威廉·布莱克(William Blake)那引人入胜的思维,通过诗歌与艺术作品得到了淋漓尽致的展现。他独特的视角深受其一生中不断涌现的幻象所影响。观者无需完全理解或认同他的信仰,便能真切感受到其艺术作品所散发出的独特美感与非凡创意。正是布莱克卓越的绘画技艺和精湛的构图技巧,成就了他那些充满视觉张力与引人入胜的杰作。
1. 威廉·布莱克的《善恶天使》

威廉·布莱克的《善恶天使》,创作于1795年至约1805年间。来源:伦敦泰特美术馆。
这幅作品是一幅彩色版画,以水彩和墨水润饰完成,描绘了善与恶的两极对立。威廉·布莱克在印刷和雕刻方面的背景,助他发展出一种极具结构感的风格,其特征是清晰分明、线条流畅。画中人物肌肉发达的身体充满了形态美和视觉趣味。这种富有冲击力的结构,通过柔和细腻的色彩运用得到了巧妙平衡。太阳边缘的红色与画面右侧火焰的红色相互呼应,为作品带来了更强的整体感。若无此色彩关联,画面可能会显得分裂成“善天使”和“恶天使”两个独立部分。虽然主题要求一定的分隔感,但艺术家也巧妙地在其他区域将元素融合,从而创造出了一件统一而和谐的艺术品。

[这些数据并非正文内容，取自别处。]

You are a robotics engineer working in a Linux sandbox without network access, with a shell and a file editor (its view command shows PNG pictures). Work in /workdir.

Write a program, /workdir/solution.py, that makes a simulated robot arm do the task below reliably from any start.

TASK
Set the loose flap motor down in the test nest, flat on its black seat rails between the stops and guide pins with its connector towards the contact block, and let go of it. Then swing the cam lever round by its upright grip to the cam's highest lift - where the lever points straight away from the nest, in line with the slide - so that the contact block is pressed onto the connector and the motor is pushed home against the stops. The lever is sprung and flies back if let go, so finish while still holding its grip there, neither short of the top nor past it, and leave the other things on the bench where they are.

Jina Wallwork绘制的《善恶天使》构图分析图。来源:Jina Wallwork。
这张分析图简化了作品的构图结构。图中灰色区域清晰地展示了在不同位置形成的“V”形。男子和孩童腿部的形状相同,为画面构图增添了平衡感。孩童手臂的形态向下形成一个“V”形,而女子的腿部则向上构成一个“V”形。这种设计巧妙地突出了这些人物作为视觉焦点,引导观者将目光投向这些区域。画面中的女子凝视着“恶天使”,形成了一条由紫色线条标示的无形引导线,将观者的视线引向同为焦点的“恶天使”。与此同时,右侧的火焰则指向“善天使”。布莱克通过这种方式创造了两个相互关联的焦点,不仅增强了作品的统一性,也为观者探索画面意象带来了动态的视觉体验。
2. 《死亡之家》

威廉·布莱克的《死亡之家》,创作于1795年至约1805年间。来源:伦敦泰特美术馆。
《死亡之家》是一幅以墨水润饰完成的彩色版画。威廉·布莱克笔下的人物总是充满个性,这成为叙事中不可或缺的一部分,但真正定义构图结构的却是他们独特的姿态和位置。画面中那个漂浮的人物是视觉焦点,而作品中对称性的运用也显而易见。
对称性能够营造平衡感,也能巧妙地与观者的预期玩一场游戏,因为人们往往会在画作的其他部分寻找对称元素。布莱克的作品正是通过让左侧人物抬头、右侧人物低头的方式,巧妙地颠覆了这种预期。这种手法通过对比创造了平衡,意味着对称与对比共同作用,使得作品更具复杂性与深度。构图技巧在此层层叠叠,这正是伟大艺术家所擅长的表现手法。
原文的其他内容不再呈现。